Aus der Serie Umweltpioniere: Erfolg ist nicht gleich Gewinn


Seit 1994 produziert das oststeirische Unternehmen KWB Biomasseheizungen für Ein- und Mehrfamilienhäuser. Hinter dem Erfolg der Firma, steht innovative Umwelttechnik und eine Unternehmensphilosophie jenseits von Gewinnmaximierung.

Erwin Stubenschrott in der Fertigungshalle von KWB

Wer das Büro von Erwin Stubenschrott betritt, ist zunächst einmal verwundert, mit wie wenig Raum der Mann auskommt. Auf zwölf Quadratmetern finden sich Tisch, zwei Stühle und einige Zimmerpflanzen. Bescheiden für den Manager eines internationalen Unternehmens mit mehr als 50 Millionen€ Umsatz, das es zum Marktführer in Europa gebracht hat.

Zum Image von der KWB Kraft und Wärme aus Biomasse GmbH passt der bescheidene Arbeitsplatz des Firmenchefs freilich hervorragend. Hat sich das Unternehmen doch von Beginn an nicht nur als innovativer Produzent umweltverträglicher Pellets- und Hackschnitzelheizungen einen Namen gemacht, sondern auch als Unternehmen im Dienst des Gemeinwohls. “Wirtschaft ist nicht dafür da, möglichst viel Gewinn auszuschütten”, sagt Stubenschrott, der die Firma zusammen mit dem Grazer TU-Professor August Raggam gegründet hat.

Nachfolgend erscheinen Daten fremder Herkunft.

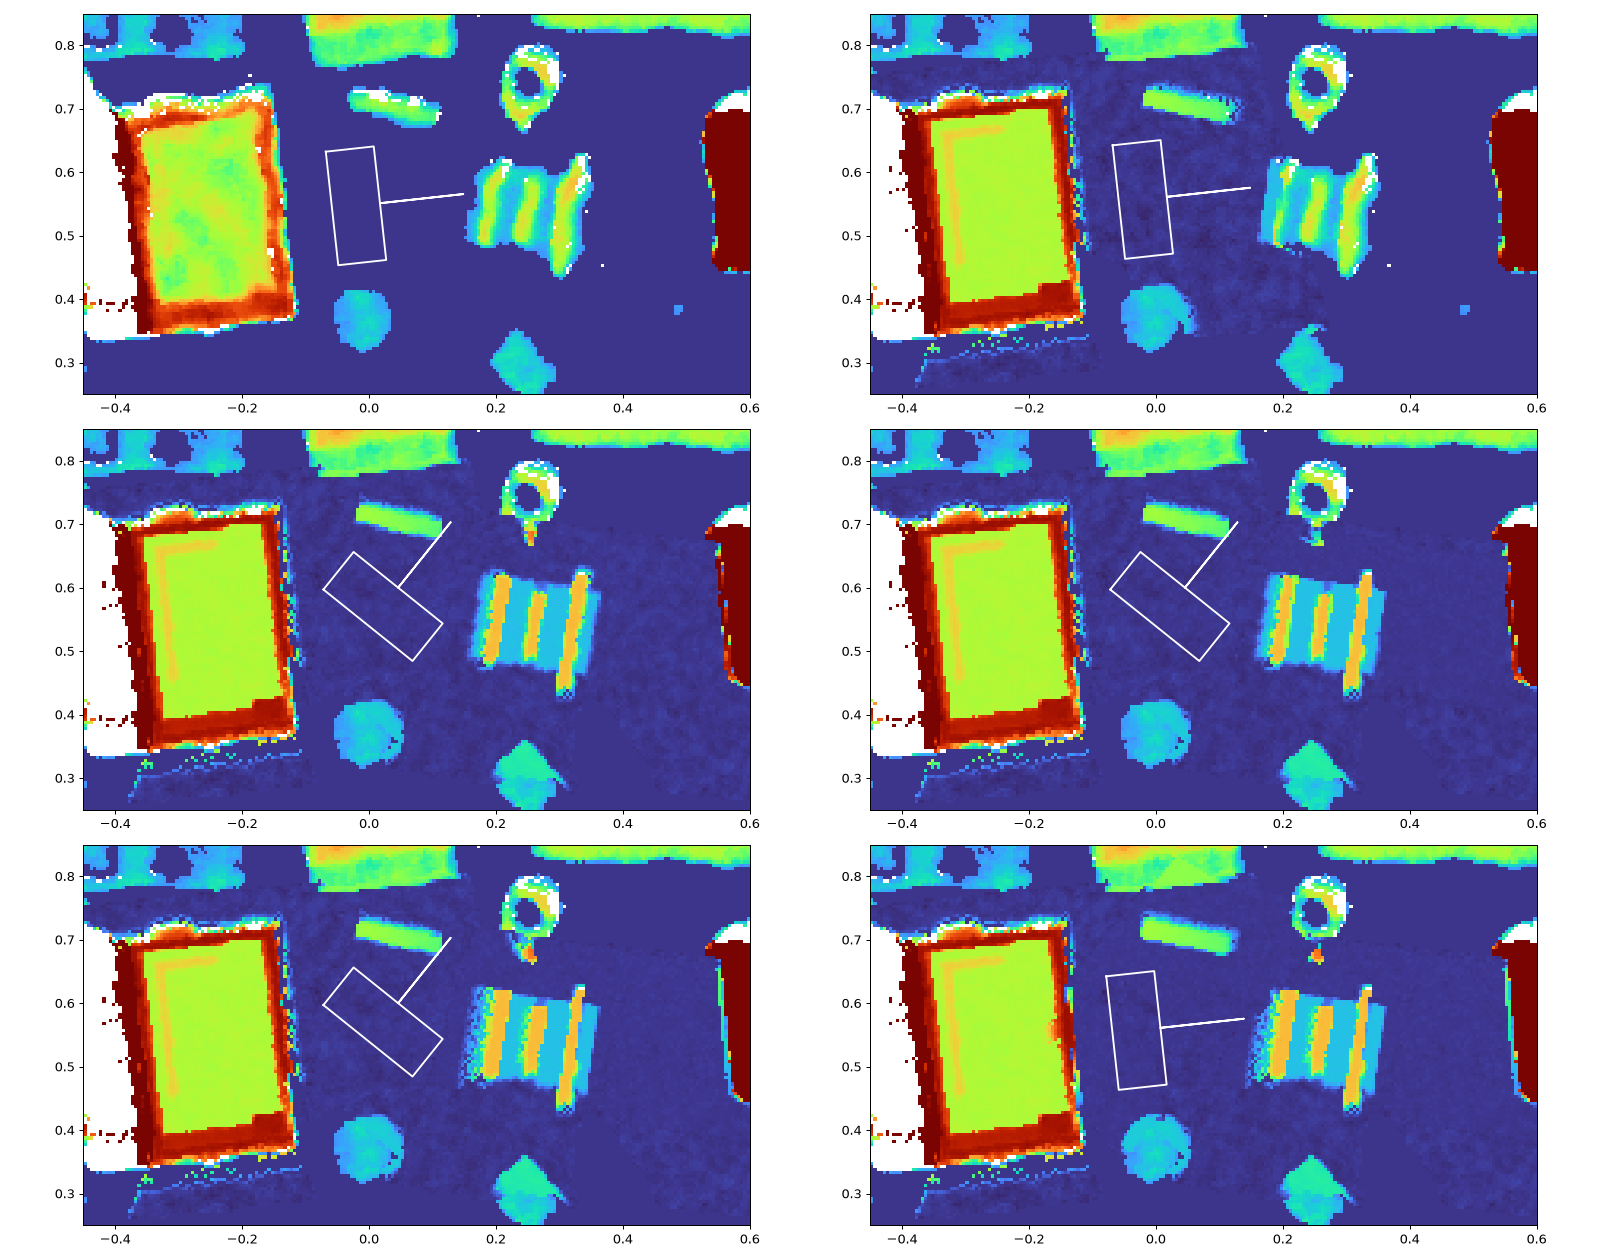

Stubenschrott holte die Fabrik samt dazugehörigem Forschungszentrum in seine Heimatgemeinde St. Margarethen an der Raab. Um die Arbeit zu den Menschen zu bringen und nicht die Menschen zur Arbeit. Sozialleistungen für die Arbeitnehmer und flache Hierarchien bewirkten weniger Fluktuation, weniger Krankenstände und mehr mediale Aufmerksamkeit. Gewinne werden reinvestiert, statt ausgeschüttet. “Die Wirtschaft wird immer als grausliches Monster hingestellt”, sagt Stubenschrott, der früher den Werksbetrieb in der Justizanstalt Karlau führte, “das muss sie aber nicht sein. Es sind die handelnden Menschen, die ihr Gesicht bestimmen. Das kann ein hartes, unsoziales Gesicht sein, oder ein soziales, freundliches.”

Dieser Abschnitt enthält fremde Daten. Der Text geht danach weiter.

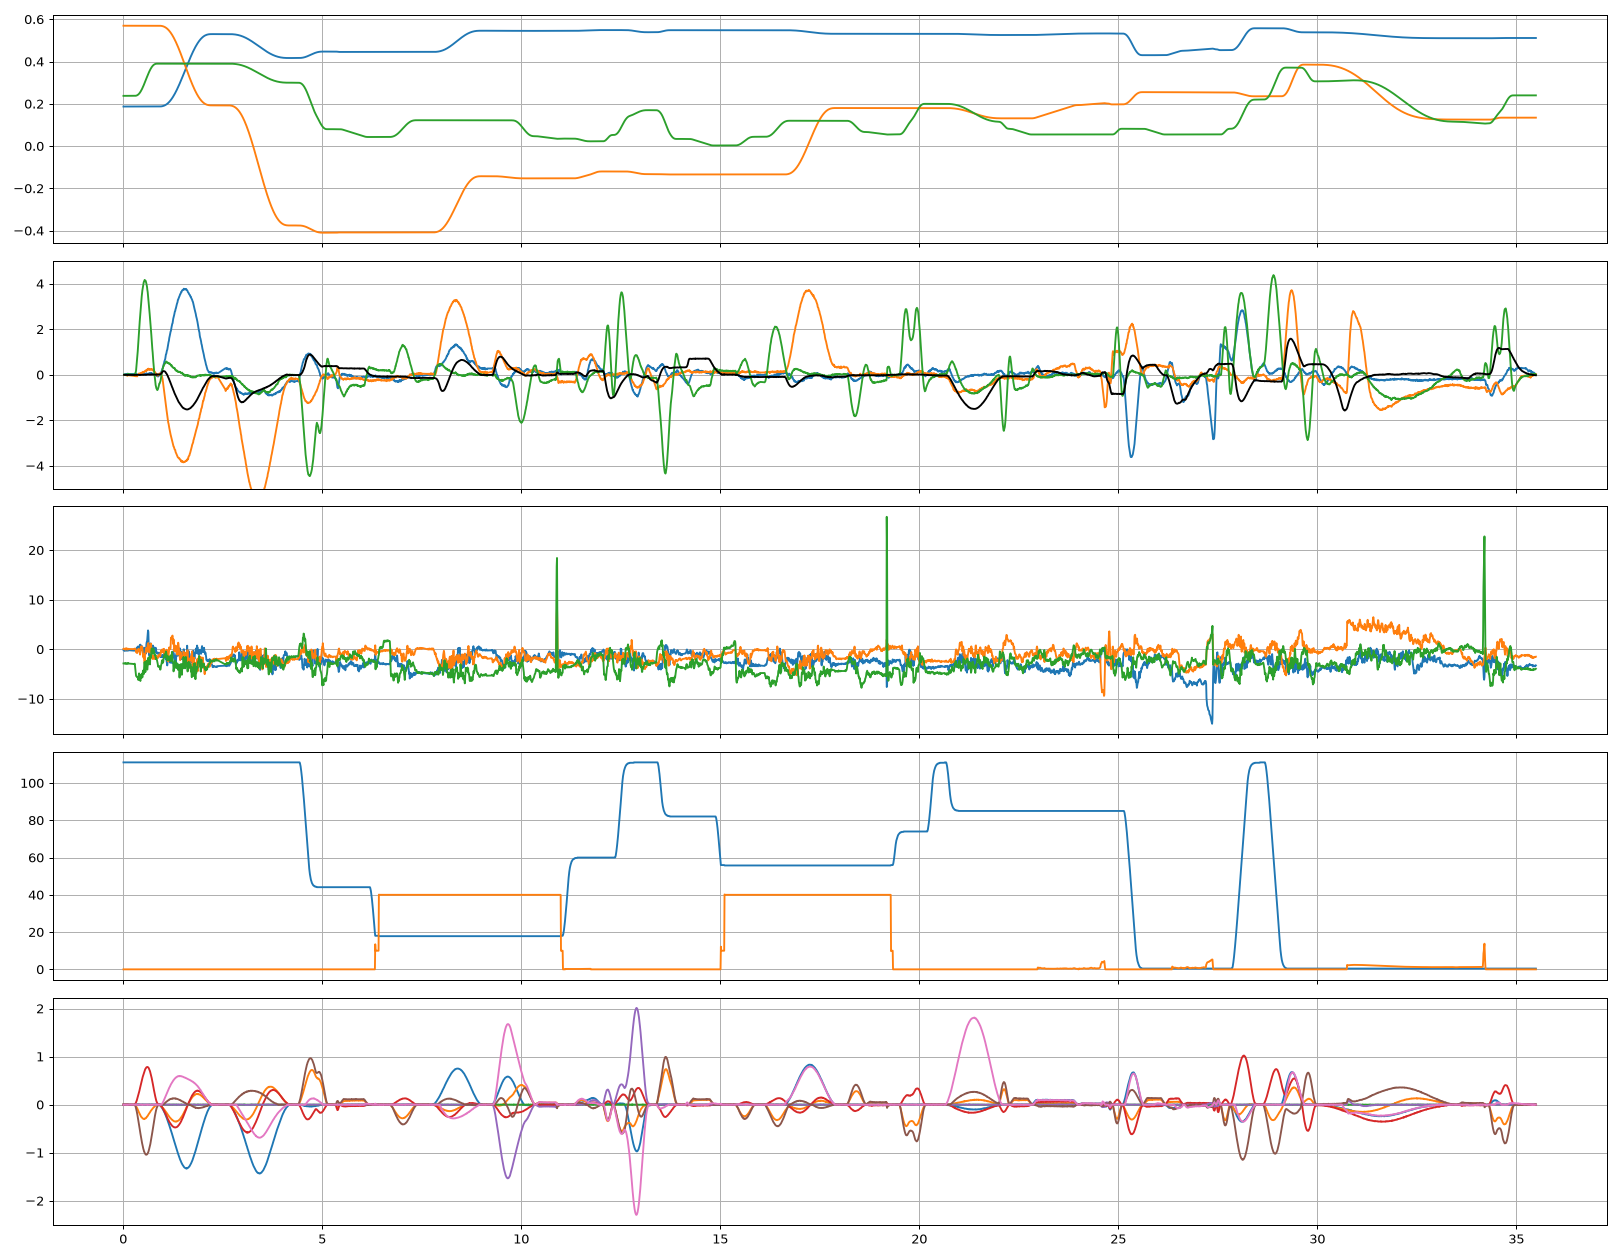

Dass sich seine Philosophie, mit der er sich auf einer Linie mit  Christian Felbers Gemeinwohlökonomie sieht, bewährt, zeigen die Kennzahlen: Mit einem Umsatz von 55 Millionen € erreichte man 2008 das beste Ergebnis der Firmengeschichte. Vom Vier-Mann-Unternehmen wuchs die Firma zum internationalen Player mit mehr als 40. 000 Kunden. Zu den 200 steirischen Mitarbeitern kommen weitere 150 in zehn Auslandsniederlassungen. Billiger als Öl und Gas Die sogenannte Pelletskrise 2007, als der Preis des Brennstoffs in die Höhe schoss, ist inzwischen ebenso überwunden wie die Wirtschaftskrise 2008.

Viel einfacher wird es auf dem Markt allerdings nicht. Konventionelle Heizkesselhersteller drängen in den Markt erneuerbarer Energien. Immer noch ist die Errichtung einer Hackschnitzelheizung um rund 15 Prozent teurer. “Bedenken wir aber, wie viel Wertschöpfung im Inland uns durch den Import von Öl und Gas verloren geht”, mahnt Stubenschrott, “und bedenken wir die Auswirkungen auf das Klima, könnte man jedem Österreicher eine Biomasse-Heizung schenken und würde damit immer noch billiger fahren.”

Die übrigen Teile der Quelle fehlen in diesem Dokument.